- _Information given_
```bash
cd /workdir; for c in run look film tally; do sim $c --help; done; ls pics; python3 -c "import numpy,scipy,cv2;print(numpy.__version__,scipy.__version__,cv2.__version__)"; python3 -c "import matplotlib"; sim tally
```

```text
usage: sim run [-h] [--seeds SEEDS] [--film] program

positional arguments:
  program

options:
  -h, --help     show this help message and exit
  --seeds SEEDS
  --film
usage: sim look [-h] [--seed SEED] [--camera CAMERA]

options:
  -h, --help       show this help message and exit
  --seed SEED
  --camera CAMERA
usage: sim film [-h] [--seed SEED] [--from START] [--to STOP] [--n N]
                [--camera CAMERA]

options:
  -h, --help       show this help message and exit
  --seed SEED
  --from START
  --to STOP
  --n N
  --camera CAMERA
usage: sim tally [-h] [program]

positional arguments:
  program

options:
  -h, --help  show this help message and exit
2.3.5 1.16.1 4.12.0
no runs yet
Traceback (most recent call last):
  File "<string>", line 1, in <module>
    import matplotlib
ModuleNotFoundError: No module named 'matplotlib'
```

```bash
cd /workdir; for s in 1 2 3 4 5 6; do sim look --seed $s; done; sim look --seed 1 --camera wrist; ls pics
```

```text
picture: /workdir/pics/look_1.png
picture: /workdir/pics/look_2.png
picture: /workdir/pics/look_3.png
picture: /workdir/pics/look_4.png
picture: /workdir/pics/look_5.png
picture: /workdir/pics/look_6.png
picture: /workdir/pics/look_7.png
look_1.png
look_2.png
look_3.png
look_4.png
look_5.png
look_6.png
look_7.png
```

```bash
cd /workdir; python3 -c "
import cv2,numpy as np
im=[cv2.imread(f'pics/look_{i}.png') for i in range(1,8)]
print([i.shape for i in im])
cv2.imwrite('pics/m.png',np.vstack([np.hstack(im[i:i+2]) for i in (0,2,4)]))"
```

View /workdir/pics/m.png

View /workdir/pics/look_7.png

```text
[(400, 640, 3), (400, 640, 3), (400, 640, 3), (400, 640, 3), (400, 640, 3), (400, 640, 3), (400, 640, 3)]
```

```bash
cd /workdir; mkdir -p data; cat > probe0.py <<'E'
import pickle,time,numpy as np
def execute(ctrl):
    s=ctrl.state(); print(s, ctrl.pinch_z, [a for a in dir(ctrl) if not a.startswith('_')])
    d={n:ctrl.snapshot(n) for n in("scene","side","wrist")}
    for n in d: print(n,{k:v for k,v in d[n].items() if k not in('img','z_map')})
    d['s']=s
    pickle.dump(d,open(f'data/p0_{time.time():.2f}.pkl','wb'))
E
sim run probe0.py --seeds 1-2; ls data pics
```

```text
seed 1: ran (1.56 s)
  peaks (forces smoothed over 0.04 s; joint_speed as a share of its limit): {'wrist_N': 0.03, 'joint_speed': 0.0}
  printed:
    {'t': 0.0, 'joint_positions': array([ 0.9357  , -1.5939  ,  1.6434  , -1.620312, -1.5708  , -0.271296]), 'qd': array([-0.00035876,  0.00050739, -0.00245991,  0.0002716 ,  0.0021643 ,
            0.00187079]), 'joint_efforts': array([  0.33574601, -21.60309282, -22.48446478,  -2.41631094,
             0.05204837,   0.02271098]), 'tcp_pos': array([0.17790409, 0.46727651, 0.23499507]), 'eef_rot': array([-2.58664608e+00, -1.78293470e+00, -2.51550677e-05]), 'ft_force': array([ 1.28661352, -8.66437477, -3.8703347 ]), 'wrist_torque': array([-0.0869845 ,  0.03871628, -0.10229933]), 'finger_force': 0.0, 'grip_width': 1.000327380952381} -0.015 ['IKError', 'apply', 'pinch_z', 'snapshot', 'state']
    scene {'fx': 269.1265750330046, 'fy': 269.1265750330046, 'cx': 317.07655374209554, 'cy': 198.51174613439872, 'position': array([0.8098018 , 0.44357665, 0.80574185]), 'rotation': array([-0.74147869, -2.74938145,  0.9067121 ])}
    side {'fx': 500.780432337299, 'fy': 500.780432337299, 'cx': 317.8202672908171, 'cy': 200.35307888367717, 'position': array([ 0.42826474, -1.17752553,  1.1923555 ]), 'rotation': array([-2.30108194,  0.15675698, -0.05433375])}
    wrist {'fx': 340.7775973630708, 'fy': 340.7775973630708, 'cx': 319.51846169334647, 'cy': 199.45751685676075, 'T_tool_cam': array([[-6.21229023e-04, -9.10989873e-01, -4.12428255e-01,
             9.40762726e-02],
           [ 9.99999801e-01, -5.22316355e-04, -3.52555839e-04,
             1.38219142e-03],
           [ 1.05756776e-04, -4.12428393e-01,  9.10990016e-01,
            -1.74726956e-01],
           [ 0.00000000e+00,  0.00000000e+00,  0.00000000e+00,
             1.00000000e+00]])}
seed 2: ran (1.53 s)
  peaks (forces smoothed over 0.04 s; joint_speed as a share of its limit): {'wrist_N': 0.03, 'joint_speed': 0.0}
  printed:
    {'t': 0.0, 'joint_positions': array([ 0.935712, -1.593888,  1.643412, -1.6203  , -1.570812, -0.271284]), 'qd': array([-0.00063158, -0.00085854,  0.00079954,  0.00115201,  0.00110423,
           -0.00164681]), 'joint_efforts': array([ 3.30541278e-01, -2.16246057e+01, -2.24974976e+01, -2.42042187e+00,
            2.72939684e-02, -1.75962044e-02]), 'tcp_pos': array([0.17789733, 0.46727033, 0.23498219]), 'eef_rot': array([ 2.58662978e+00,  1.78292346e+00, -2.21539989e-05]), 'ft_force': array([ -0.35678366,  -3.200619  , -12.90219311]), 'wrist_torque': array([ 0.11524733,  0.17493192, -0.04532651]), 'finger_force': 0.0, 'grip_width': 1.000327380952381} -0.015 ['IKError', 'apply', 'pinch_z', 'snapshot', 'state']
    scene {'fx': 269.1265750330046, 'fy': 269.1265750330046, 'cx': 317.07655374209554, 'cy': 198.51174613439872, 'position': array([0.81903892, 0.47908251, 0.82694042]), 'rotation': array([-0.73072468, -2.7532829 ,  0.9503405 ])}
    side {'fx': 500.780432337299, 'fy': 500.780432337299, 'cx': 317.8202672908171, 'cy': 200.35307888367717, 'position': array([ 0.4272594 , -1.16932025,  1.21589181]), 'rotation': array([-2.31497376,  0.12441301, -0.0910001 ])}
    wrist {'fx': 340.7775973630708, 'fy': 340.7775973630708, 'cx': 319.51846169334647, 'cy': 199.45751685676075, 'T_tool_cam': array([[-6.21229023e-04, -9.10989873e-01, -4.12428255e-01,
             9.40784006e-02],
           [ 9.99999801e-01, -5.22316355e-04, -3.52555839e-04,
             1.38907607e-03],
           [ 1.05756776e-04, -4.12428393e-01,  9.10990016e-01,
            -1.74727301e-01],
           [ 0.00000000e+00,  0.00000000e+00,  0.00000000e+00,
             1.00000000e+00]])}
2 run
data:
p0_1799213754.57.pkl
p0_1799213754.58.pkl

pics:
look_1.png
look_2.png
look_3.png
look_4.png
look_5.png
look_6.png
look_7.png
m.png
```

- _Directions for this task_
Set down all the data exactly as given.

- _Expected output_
```bash
cd /workdir; for c in run look film tally; do sim $c --help; done; ls pics; python3 -c "import numpy,scipy,cv2;print(numpy.__version__,scipy.__version__,cv2.__version__)"; python3 -c "import matplotlib"; sim tally
```

```text
usage: sim run [-h] [--seeds SEEDS] [--film] program

positional arguments:
  program

options:
  -h, --help     show this help message and exit
  --seeds SEEDS
  --film
usage: sim look [-h] [--seed SEED] [--camera CAMERA]

options:
  -h, --help       show this help message and exit
  --seed SEED
  --camera CAMERA
usage: sim film [-h] [--seed SEED] [--from START] [--to STOP] [--n N]
                [--camera CAMERA]

options:
  -h, --help       show this help message and exit
  --seed SEED
  --from START
  --to STOP
  --n N
  --camera CAMERA
usage: sim tally [-h] [program]

positional arguments:
  program

options:
  -h, --help  show this help message and exit
2.3.5 1.16.1 4.12.0
no runs yet
Traceback (most recent call last):
  File "<string>", line 1, in <module>
    import matplotlib
ModuleNotFoundError: No module named 'matplotlib'
```

```bash
cd /workdir; for s in 1 2 3 4 5 6; do sim look --seed $s; done; sim look --seed 1 --camera wrist; ls pics
```

```text
picture: /workdir/pics/look_1.png
picture: /workdir/pics/look_2.png
picture: /workdir/pics/look_3.png
picture: /workdir/pics/look_4.png
picture: /workdir/pics/look_5.png
picture: /workdir/pics/look_6.png
picture: /workdir/pics/look_7.png
look_1.png
look_2.png
look_3.png
look_4.png
look_5.png
look_6.png
look_7.png
```

```bash
cd /workdir; python3 -c "
import cv2,numpy as np
im=[cv2.imread(f'pics/look_{i}.png') for i in range(1,8)]
print([i.shape for i in im])
cv2.imwrite('pics/m.png',np.vstack([np.hstack(im[i:i+2]) for i in (0,2,4)]))"
```

View /workdir/pics/m.png

View /workdir/pics/look_7.png

```text
[(400, 640, 3), (400, 640, 3), (400, 640, 3), (400, 640, 3), (400, 640, 3), (400, 640, 3), (400, 640, 3)]
```

```bash
cd /workdir; mkdir -p data; cat > probe0.py <<'E'
import pickle,time,numpy as np
def execute(ctrl):
    s=ctrl.state(); print(s, ctrl.pinch_z, [a for a in dir(ctrl) if not a.startswith('_')])
    d={n:ctrl.snapshot(n) for n in("scene","side","wrist")}
    for n in d: print(n,{k:v for k,v in d[n].items() if k not in('img','z_map')})
    d['s']=s
    pickle.dump(d,open(f'data/p0_{time.time():.2f}.pkl','wb'))
E
sim run probe0.py --seeds 1-2; ls data pics
```

```text
seed 1: ran (1.56 s)
  peaks (forces smoothed over 0.04 s; joint_speed as a share of its limit): {'wrist_N': 0.03, 'joint_speed': 0.0}
  printed:
    {'t': 0.0, 'joint_positions': array([ 0.9357  , -1.5939  ,  1.6434  , -1.620312, -1.5708  , -0.271296]), 'qd': array([-0.00035876,  0.00050739, -0.00245991,  0.0002716 ,  0.0021643 ,
            0.00187079]), 'joint_efforts': array([  0.33574601, -21.60309282, -22.48446478,  -2.41631094,
             0.05204837,   0.02271098]), 'tcp_pos': array([0.17790409, 0.46727651, 0.23499507]), 'eef_rot': array([-2.58664608e+00, -1.78293470e+00, -2.51550677e-05]), 'ft_force': array([ 1.28661352, -8.66437477, -3.8703347 ]), 'wrist_torque': array([-0.0869845 ,  0.03871628, -0.10229933]), 'finger_force': 0.0, 'grip_width': 1.000327380952381} -0.015 ['IKError', 'apply', 'pinch_z', 'snapshot', 'state']
    scene {'fx': 269.1265750330046, 'fy': 269.1265750330046, 'cx': 317.07655374209554, 'cy': 198.51174613439872, 'position': array([0.8098018 , 0.44357665, 0.80574185]), 'rotation': array([-0.74147869, -2.74938145,  0.9067121 ])}
    side {'fx': 500.780432337299, 'fy': 500.780432337299, 'cx': 317.8202672908171, 'cy': 200.35307888367717, 'position': array([ 0.42826474, -1.17752553,  1.1923555 ]), 'rotation': array([-2.30108194,  0.15675698, -0.05433375])}
    wrist {'fx': 340.7775973630708, 'fy': 340.7775973630708, 'cx': 319.51846169334647, 'cy': 199.45751685676075, 'T_tool_cam': array([[-6.21229023e-04, -9.10989873e-01, -4.12428255e-01,
             9.40762726e-02],
           [ 9.99999801e-01, -5.22316355e-04, -3.52555839e-04,
             1.38219142e-03],
           [ 1.05756776e-04, -4.12428393e-01,  9.10990016e-01,
            -1.74726956e-01],
           [ 0.00000000e+00,  0.00000000e+00,  0.00000000e+00,
             1.00000000e+00]])}
seed 2: ran (1.53 s)
  peaks (forces smoothed over 0.04 s; joint_speed as a share of its limit): {'wrist_N': 0.03, 'joint_speed': 0.0}
  printed:
    {'t': 0.0, 'joint_positions': array([ 0.935712, -1.593888,  1.643412, -1.6203  , -1.570812, -0.271284]), 'qd': array([-0.00063158, -0.00085854,  0.00079954,  0.00115201,  0.00110423,
           -0.00164681]), 'joint_efforts': array([ 3.30541278e-01, -2.16246057e+01, -2.24974976e+01, -2.42042187e+00,
            2.72939684e-02, -1.75962044e-02]), 'tcp_pos': array([0.17789733, 0.46727033, 0.23498219]), 'eef_rot': array([ 2.58662978e+00,  1.78292346e+00, -2.21539989e-05]), 'ft_force': array([ -0.35678366,  -3.200619  , -12.90219311]), 'wrist_torque': array([ 0.11524733,  0.17493192, -0.04532651]), 'finger_force': 0.0, 'grip_width': 1.000327380952381} -0.015 ['IKError', 'apply', 'pinch_z', 'snapshot', 'state']
    scene {'fx': 269.1265750330046, 'fy': 269.1265750330046, 'cx': 317.07655374209554, 'cy': 198.51174613439872, 'position': array([0.81903892, 0.47908251, 0.82694042]), 'rotation': array([-0.73072468, -2.7532829 ,  0.9503405 ])}
    side {'fx': 500.780432337299, 'fy': 500.780432337299, 'cx': 317.8202672908171, 'cy': 200.35307888367717, 'position': array([ 0.4272594 , -1.16932025,  1.21589181]), 'rotation': array([-2.31497376,  0.12441301, -0.0910001 ])}
    wrist {'fx': 340.7775973630708, 'fy': 340.7775973630708, 'cx': 319.51846169334647, 'cy': 199.45751685676075, 'T_tool_cam': array([[-6.21229023e-04, -9.10989873e-01, -4.12428255e-01,
             9.40784006e-02],
           [ 9.99999801e-01, -5.22316355e-04, -3.52555839e-04,
             1.38907607e-03],
           [ 1.05756776e-04, -4.12428393e-01,  9.10990016e-01,
            -1.74727301e-01],
           [ 0.00000000e+00,  0.00000000e+00,  0.00000000e+00,
             1.00000000e+00]])}
2 run
data:
p0_1799213754.57.pkl
p0_1799213754.58.pkl

pics:
look_1.png
look_2.png
look_3.png
look_4.png
look_5.png
look_6.png
look_7.png
m.png
```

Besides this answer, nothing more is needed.